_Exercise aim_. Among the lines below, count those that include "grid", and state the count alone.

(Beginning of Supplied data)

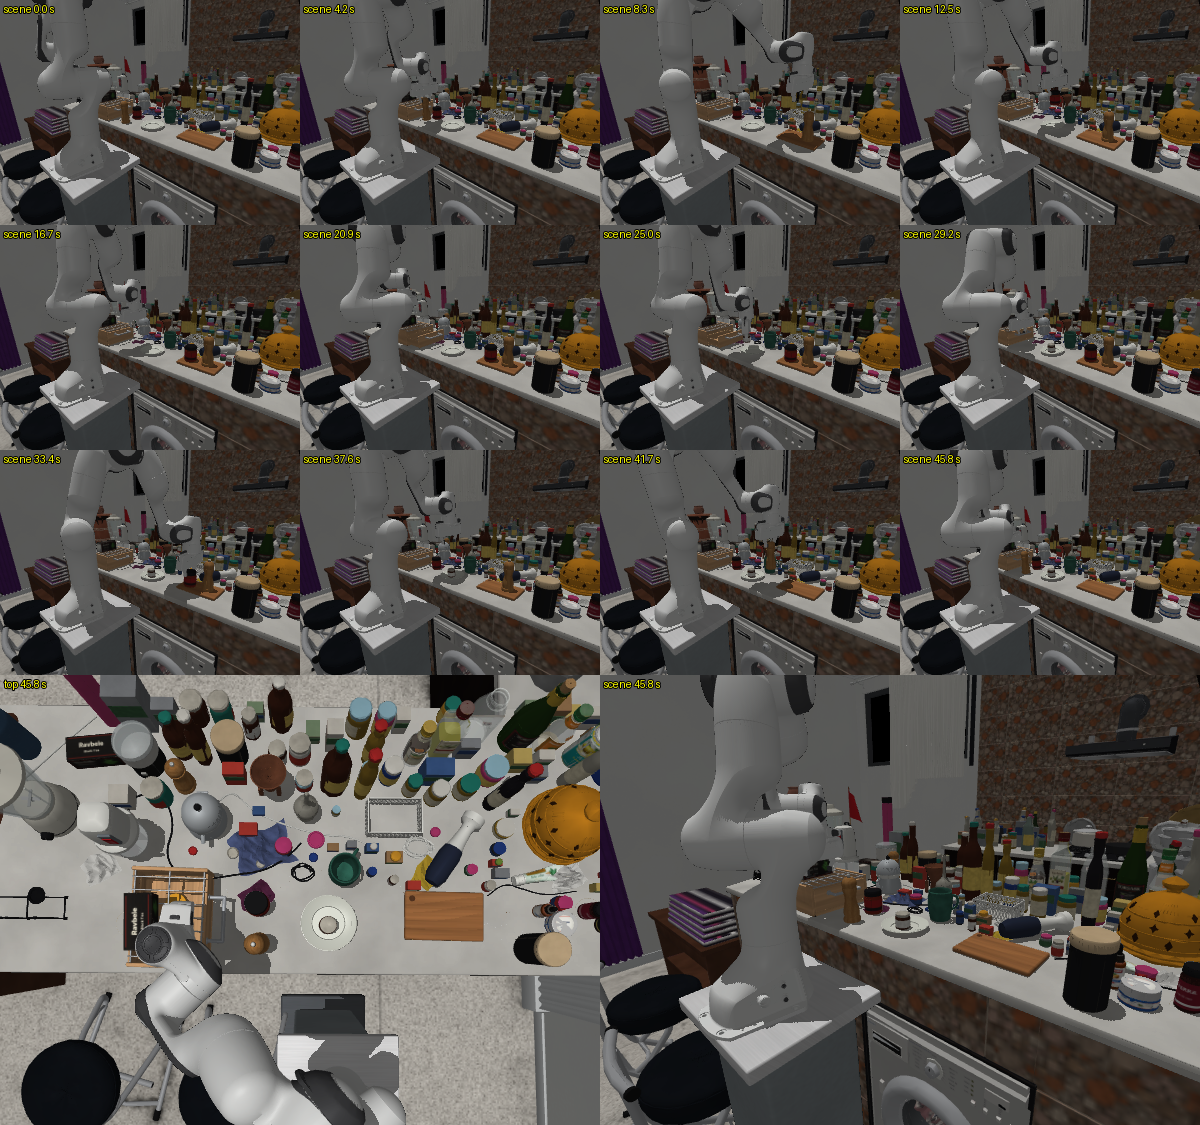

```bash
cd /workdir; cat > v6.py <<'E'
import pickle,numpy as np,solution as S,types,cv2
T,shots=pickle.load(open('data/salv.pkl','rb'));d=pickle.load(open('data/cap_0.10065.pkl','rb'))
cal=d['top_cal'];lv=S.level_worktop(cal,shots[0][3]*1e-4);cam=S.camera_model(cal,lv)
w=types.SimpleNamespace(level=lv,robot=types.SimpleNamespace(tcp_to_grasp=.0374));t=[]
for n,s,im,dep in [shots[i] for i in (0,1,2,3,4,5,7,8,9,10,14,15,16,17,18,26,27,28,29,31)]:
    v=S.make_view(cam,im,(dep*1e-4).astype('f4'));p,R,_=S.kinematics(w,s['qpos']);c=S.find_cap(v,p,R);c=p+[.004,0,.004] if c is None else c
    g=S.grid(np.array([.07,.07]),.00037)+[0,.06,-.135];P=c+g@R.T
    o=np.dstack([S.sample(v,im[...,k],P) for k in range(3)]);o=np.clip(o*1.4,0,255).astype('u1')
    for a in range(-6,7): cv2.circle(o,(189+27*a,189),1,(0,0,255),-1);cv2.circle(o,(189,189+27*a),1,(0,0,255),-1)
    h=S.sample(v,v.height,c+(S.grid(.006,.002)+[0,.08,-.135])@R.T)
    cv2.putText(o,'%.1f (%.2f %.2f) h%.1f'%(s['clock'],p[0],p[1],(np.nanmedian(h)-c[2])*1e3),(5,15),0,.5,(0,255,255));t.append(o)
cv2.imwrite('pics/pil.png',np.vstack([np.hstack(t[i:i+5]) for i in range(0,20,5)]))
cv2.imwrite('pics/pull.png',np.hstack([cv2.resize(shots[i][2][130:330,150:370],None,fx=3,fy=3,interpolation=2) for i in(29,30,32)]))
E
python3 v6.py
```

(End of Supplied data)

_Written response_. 2